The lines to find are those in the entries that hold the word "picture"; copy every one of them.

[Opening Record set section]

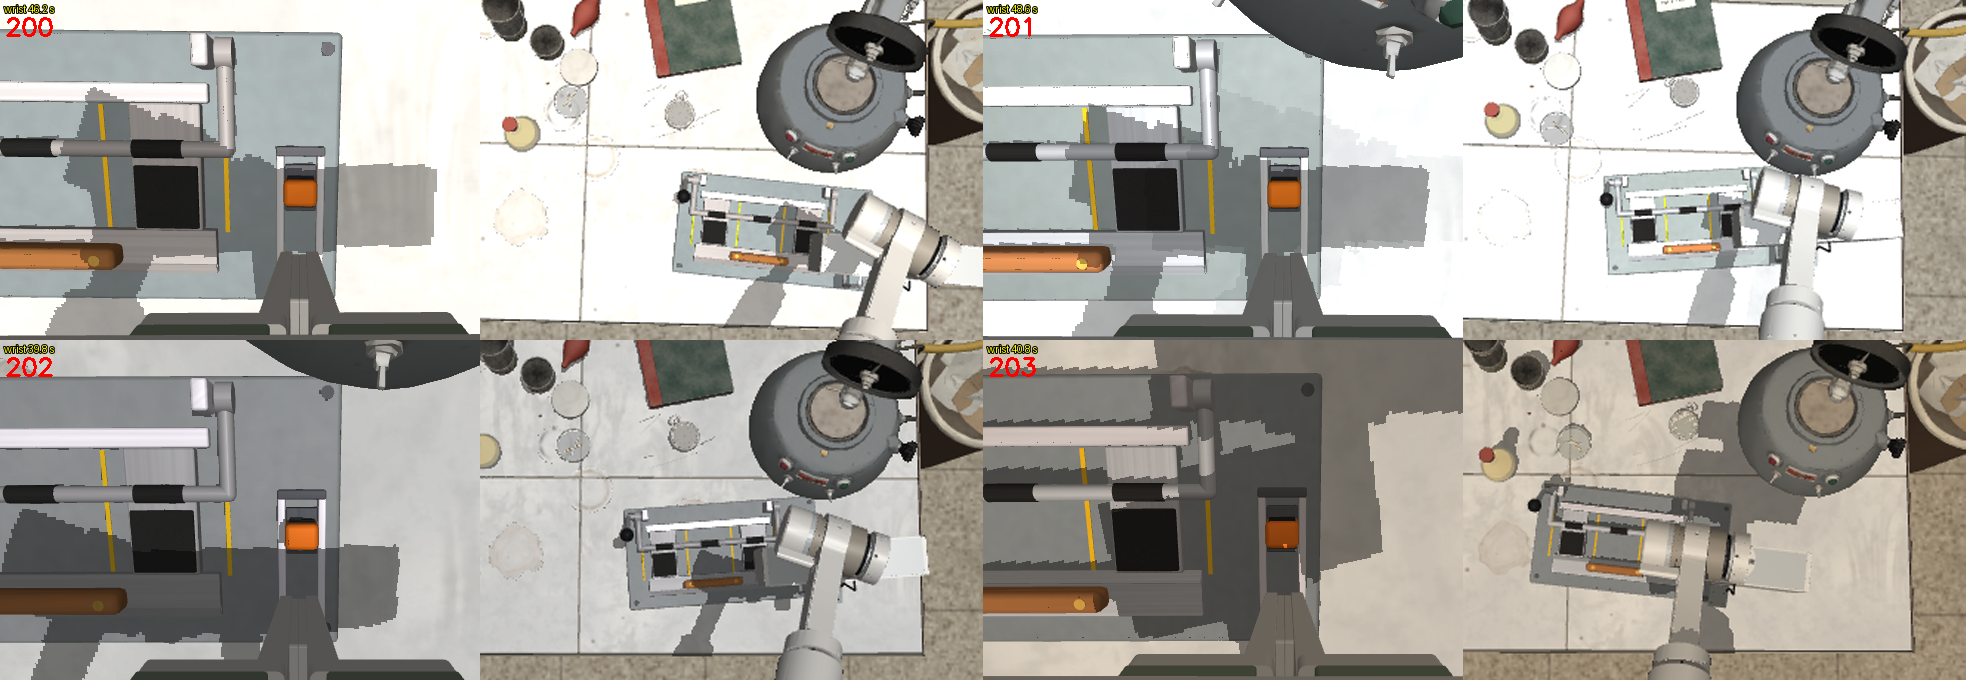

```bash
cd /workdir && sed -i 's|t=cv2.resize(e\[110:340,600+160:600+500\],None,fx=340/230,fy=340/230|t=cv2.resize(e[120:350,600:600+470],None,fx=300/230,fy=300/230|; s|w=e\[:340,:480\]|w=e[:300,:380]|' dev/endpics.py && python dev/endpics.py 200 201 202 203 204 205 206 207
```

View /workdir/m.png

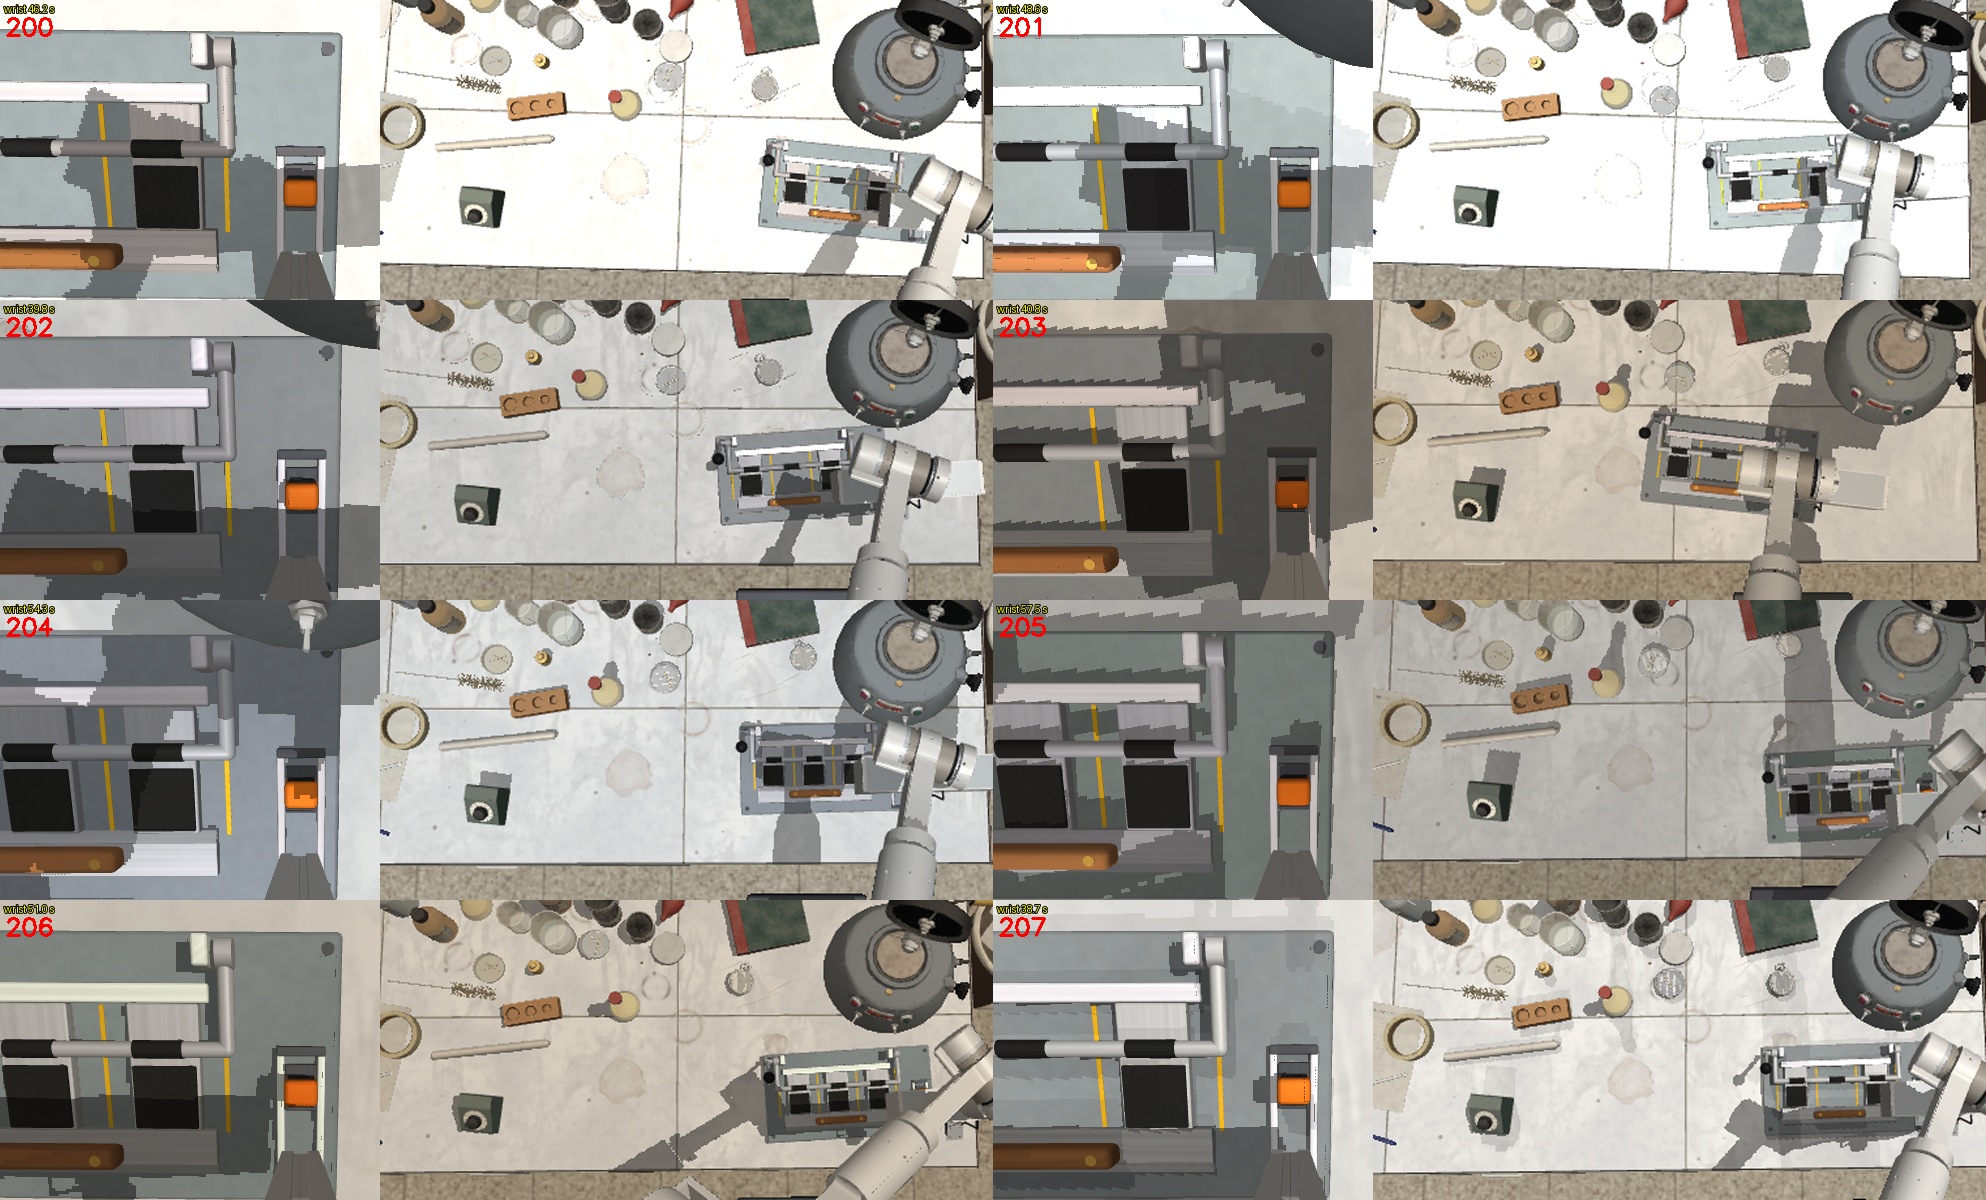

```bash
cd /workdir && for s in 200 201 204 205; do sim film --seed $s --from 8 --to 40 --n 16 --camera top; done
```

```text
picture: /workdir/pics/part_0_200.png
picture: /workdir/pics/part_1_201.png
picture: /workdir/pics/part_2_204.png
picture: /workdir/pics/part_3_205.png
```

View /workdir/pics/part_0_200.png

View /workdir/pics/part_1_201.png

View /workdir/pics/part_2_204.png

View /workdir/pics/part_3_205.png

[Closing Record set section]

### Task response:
picture: /workdir/pics/part_0_200.png
picture: /workdir/pics/part_1_201.png
picture: /workdir/pics/part_2_204.png
picture: /workdir/pics/part_3_205.png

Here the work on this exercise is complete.